Tracing the File System #

Our original eBPF script traced only calls to the ext4_file_write_iter function. While this was sufficient to roughly determine that slow writes to the file system were causing the latency spikes, it was not enough to pinpoint which parameters of the file system needed tuning. To address this, we captured both on-CPU and off-CPU profiles of ext4_file_write_iter, using profile and offcputime, respectively. Our goal was to identify the activated paths in the kernel and then measure the latency of functions associated with them.

 
on-CPU profile of ext4_file_write_iter
on-CPU profile of ext4_file_write_iter
 
off-CPU profile of ext4_file_write_iter
off-CPU profile of ext4_file_write_iter

We noticed that the function ext4_dirty_inode [1] was present in both flamegraphs. In the Linux kernel, the ext4_dirty_inode function is responsible for marking an inode (file or directory data structure) as being in a dirty state.
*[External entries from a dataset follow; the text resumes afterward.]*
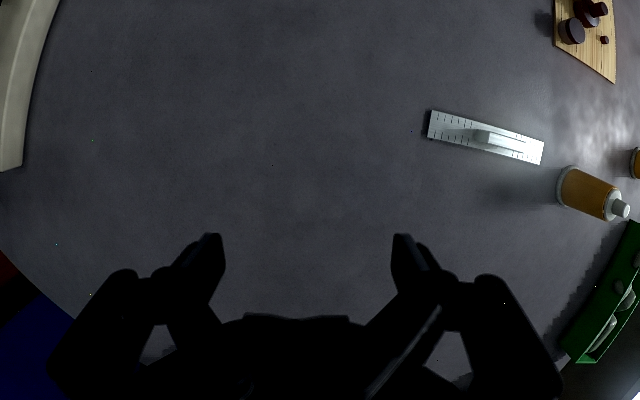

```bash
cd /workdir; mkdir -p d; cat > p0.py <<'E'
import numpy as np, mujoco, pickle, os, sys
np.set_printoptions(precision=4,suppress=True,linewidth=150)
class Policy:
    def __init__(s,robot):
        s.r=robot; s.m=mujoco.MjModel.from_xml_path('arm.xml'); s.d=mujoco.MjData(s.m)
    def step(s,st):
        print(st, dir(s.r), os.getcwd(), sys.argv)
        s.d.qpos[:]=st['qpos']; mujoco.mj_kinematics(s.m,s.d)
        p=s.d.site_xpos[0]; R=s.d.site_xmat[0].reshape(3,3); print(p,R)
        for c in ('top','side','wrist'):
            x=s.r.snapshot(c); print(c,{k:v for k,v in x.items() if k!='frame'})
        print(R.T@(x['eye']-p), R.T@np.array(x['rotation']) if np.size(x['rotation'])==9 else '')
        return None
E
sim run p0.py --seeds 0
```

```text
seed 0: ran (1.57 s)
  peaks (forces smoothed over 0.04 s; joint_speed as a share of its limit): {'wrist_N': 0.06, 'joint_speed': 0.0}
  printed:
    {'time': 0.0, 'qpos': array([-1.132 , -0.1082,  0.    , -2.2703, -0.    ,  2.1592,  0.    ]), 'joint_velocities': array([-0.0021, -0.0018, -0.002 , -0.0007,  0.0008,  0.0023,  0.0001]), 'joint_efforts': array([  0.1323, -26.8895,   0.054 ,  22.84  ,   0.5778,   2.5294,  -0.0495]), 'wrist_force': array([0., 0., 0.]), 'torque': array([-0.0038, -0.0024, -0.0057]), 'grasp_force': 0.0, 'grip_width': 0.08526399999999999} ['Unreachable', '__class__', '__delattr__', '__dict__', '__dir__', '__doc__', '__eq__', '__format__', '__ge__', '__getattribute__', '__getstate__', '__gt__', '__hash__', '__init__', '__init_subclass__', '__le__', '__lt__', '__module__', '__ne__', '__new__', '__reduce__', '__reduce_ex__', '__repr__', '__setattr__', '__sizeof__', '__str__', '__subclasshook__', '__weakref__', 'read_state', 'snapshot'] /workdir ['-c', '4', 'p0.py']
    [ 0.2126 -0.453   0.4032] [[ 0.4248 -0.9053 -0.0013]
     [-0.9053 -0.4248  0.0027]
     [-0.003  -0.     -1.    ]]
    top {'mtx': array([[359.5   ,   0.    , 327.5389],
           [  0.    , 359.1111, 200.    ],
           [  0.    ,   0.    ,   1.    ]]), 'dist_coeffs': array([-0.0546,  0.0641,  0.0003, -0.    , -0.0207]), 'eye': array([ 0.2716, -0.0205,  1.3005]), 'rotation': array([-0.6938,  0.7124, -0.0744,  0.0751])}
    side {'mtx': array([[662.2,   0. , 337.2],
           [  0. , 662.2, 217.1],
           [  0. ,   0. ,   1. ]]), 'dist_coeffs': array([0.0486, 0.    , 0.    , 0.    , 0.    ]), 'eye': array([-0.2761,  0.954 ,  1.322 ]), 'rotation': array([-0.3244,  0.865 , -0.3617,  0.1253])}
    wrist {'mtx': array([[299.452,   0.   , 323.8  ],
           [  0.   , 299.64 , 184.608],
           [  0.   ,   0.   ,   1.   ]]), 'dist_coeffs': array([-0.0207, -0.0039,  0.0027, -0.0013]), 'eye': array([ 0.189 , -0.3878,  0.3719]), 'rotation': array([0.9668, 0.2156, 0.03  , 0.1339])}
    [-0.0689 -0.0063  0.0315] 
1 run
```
A dirty inode indicates that the corresponding file’s data or metadata has been modified and needs to be synchronized with the underlying storage device, typically a disk, to ensure data consistency.

What caught our attention in the off-CPU profile was the jbd2__journal_start [2] function which is part of a journaling mechanism employed in ext4 that ensures data integrity and reliability. Journaling in ext4 involves maintaining a detailed log that records the changes before they are committed to the file system. This log, often referred to as the journal, serves as a safety net in the event of an unexpected system crash or power failure. When a file system operation occurs, such as creating, modifying, or deleting a file, ext4 first records this change in the journal. Subsequently, the actual file system structures are updated. The process of updating the file system is known as committing the journal. During a commit, the changes recorded in the journal are applied to the file system structures in a controlled and atomic manner. In the event of an interruption, the file system can recover quickly by replaying the journal, ensuring that it reflects the consistent state of the file system.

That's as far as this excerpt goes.